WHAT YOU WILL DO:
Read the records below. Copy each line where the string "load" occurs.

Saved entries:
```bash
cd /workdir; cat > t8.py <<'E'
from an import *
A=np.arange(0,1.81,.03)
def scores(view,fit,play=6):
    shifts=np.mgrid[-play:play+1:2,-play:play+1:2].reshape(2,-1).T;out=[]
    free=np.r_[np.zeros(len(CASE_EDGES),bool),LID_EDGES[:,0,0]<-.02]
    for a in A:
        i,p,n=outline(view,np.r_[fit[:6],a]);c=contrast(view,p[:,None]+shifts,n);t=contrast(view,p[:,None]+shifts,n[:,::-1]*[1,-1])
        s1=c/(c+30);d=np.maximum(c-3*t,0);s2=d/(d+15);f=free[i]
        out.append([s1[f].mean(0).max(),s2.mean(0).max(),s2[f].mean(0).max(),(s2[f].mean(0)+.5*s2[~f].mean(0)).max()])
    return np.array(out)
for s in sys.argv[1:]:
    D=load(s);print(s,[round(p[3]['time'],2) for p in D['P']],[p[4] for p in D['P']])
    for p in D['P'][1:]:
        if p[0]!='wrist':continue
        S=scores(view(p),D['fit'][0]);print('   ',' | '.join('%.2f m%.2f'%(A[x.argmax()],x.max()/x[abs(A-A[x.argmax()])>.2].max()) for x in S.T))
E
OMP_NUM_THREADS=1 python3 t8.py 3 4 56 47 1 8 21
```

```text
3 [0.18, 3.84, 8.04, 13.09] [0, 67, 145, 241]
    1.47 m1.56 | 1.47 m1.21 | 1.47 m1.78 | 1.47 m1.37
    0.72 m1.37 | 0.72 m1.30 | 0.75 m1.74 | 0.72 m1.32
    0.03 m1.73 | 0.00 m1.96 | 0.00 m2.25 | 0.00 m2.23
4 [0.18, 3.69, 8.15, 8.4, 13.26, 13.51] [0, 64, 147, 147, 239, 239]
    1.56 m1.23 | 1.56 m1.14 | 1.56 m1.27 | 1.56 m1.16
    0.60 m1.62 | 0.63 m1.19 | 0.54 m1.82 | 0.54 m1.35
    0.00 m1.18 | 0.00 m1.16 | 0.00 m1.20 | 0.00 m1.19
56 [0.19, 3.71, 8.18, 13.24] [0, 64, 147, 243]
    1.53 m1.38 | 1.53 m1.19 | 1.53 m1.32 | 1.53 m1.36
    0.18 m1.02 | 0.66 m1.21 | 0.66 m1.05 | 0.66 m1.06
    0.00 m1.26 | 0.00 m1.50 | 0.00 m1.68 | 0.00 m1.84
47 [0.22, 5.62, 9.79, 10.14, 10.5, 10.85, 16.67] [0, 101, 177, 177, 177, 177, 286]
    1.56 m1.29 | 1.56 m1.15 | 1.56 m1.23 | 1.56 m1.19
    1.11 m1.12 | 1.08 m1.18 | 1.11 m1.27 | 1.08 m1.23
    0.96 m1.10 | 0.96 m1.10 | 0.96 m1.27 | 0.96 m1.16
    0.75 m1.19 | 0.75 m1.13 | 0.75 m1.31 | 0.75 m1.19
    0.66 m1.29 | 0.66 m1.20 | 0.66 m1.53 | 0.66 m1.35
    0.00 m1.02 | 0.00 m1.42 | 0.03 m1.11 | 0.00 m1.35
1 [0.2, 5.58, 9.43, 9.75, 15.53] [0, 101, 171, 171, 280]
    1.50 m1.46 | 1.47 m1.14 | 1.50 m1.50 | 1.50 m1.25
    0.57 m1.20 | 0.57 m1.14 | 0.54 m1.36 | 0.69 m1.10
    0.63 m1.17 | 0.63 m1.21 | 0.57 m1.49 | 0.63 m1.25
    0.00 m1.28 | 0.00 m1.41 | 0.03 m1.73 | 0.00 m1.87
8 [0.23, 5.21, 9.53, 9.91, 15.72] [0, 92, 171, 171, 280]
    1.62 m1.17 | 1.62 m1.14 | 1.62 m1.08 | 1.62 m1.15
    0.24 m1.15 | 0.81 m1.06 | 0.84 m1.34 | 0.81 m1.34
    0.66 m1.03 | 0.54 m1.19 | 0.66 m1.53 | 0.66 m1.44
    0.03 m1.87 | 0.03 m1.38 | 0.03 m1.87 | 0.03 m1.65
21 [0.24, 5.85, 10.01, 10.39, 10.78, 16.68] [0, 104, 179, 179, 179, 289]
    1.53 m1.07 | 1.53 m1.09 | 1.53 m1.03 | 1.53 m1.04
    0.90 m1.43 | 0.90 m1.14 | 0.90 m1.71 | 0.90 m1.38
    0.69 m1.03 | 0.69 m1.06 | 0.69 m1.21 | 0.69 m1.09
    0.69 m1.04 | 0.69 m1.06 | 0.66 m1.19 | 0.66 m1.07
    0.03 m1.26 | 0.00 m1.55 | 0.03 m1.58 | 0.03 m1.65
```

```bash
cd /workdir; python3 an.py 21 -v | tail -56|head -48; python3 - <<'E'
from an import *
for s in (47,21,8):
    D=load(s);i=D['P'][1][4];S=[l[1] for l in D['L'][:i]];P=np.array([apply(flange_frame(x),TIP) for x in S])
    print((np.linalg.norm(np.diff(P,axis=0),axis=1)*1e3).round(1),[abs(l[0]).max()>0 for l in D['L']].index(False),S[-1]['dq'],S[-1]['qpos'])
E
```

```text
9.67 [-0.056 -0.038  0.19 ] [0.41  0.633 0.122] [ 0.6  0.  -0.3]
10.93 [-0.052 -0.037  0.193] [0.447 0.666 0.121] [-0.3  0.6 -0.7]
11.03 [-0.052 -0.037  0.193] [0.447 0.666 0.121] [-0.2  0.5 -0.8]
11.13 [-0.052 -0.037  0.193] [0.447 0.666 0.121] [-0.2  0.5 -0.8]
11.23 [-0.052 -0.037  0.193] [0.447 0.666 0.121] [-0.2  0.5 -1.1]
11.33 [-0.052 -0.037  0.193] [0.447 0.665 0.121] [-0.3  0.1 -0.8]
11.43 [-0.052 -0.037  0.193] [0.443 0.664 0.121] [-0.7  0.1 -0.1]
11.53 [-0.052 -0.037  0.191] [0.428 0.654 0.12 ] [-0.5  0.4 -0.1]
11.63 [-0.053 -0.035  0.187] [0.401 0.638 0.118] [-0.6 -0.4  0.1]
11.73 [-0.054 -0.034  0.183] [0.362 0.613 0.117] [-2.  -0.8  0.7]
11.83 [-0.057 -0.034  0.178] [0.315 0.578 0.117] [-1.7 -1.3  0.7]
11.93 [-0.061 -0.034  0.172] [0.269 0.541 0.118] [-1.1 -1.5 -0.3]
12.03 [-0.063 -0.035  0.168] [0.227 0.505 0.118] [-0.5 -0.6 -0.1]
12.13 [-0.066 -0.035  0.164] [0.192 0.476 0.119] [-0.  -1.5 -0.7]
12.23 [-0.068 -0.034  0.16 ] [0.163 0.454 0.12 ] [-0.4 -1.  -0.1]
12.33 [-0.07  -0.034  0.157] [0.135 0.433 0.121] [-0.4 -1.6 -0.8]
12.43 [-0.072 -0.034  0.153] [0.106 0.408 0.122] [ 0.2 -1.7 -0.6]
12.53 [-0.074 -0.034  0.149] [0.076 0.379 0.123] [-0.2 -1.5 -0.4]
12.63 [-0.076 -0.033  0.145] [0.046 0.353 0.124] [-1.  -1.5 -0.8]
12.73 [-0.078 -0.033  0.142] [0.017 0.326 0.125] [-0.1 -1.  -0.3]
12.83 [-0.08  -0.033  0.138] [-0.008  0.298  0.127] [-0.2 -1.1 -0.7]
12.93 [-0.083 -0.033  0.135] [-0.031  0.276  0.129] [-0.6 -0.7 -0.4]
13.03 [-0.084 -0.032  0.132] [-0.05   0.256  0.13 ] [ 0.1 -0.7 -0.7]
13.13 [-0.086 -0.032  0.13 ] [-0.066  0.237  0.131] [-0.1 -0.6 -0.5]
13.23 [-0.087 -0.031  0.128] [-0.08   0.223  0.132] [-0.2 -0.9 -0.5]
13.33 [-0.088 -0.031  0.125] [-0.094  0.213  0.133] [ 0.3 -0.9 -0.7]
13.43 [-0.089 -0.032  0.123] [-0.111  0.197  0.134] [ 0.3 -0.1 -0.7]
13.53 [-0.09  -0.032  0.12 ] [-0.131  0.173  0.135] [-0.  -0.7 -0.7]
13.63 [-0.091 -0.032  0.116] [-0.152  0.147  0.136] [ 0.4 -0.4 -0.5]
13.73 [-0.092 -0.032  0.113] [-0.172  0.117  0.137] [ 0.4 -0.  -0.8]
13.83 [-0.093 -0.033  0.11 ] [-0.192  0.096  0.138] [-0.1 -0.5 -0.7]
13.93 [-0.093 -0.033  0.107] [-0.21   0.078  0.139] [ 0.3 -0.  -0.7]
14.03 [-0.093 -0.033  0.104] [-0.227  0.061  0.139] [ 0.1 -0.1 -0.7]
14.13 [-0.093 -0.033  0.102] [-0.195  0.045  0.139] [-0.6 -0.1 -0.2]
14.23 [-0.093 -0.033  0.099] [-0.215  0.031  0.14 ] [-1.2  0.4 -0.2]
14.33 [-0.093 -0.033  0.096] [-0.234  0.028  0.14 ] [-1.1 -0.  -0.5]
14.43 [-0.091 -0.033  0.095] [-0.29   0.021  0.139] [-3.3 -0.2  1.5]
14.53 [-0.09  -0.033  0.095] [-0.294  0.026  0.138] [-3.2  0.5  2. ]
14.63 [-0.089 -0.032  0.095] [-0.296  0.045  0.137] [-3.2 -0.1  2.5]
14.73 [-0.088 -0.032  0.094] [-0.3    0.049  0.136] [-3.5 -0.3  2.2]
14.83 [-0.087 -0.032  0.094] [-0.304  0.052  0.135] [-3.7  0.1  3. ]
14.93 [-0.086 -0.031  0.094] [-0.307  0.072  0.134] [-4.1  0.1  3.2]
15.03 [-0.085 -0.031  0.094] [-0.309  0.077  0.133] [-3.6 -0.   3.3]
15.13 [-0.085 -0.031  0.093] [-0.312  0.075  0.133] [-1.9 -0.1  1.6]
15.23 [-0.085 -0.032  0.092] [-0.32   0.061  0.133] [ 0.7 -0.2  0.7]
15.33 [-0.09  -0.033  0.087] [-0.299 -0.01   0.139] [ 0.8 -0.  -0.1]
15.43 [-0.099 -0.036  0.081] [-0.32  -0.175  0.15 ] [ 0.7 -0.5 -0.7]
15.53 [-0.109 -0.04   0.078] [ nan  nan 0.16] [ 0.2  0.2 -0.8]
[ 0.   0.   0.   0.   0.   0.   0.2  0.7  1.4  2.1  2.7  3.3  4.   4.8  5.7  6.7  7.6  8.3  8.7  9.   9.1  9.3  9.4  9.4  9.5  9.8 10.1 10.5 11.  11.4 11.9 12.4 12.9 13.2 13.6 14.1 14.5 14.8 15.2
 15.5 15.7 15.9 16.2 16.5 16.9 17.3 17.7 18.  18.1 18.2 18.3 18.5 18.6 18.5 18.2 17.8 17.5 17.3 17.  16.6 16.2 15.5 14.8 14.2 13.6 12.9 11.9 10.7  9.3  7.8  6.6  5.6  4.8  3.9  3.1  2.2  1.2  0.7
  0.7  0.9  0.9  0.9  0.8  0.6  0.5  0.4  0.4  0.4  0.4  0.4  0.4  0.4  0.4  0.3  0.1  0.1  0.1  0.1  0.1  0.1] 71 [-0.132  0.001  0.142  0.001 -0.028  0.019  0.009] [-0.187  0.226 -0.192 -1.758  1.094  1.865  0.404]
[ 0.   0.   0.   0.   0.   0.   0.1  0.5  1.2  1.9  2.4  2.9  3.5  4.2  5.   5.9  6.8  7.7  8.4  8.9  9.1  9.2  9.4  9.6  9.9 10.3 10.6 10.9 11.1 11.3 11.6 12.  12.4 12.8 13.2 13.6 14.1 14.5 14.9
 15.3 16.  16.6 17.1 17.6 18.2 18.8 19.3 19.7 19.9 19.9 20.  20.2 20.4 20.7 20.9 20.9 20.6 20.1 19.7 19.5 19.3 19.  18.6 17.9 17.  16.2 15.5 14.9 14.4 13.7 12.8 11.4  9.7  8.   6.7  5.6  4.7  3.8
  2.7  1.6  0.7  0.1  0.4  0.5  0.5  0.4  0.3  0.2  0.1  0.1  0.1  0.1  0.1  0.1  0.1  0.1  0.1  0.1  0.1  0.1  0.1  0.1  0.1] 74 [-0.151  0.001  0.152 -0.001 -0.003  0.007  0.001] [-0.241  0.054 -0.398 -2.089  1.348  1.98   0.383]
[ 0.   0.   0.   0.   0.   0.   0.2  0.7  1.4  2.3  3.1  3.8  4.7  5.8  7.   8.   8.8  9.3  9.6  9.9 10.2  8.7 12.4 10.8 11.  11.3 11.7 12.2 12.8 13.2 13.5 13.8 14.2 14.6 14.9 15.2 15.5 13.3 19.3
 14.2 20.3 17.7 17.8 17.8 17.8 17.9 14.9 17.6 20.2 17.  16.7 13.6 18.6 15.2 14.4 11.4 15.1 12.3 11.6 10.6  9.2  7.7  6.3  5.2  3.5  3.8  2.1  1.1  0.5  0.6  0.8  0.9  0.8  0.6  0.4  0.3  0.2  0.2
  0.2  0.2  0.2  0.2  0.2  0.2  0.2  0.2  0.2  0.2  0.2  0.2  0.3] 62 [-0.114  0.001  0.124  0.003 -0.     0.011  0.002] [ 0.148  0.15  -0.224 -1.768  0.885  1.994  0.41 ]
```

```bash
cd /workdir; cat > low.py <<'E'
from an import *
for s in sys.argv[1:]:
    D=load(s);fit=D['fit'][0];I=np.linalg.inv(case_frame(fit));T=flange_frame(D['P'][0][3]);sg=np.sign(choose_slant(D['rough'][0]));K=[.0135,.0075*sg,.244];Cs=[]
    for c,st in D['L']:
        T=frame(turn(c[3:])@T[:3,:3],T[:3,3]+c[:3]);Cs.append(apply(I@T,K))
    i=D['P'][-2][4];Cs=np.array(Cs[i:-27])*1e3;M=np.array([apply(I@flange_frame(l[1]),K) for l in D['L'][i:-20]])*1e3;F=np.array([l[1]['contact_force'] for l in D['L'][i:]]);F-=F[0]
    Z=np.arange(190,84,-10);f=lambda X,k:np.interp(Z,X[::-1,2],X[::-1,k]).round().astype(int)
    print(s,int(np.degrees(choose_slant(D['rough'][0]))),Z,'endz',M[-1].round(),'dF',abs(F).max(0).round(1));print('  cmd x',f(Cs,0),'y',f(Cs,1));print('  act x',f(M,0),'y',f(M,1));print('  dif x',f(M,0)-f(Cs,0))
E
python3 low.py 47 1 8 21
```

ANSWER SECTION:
    D=load(s);print(s,[round(p[3]['time'],2) for p in D['P']],[p[4] for p in D['P']])
    D=load(s);i=D['P'][1][4];S=[l[1] for l in D['L'][:i]];P=np.array([apply(flange_frame(x),TIP) for x in S])
    D=load(s);fit=D['fit'][0];I=np.linalg.inv(case_frame(fit));T=flange_frame(D['P'][0][3]);sg=np.sign(choose_slant(D['rough'][0]));K=[.0135,.0075*sg,.244];Cs=[]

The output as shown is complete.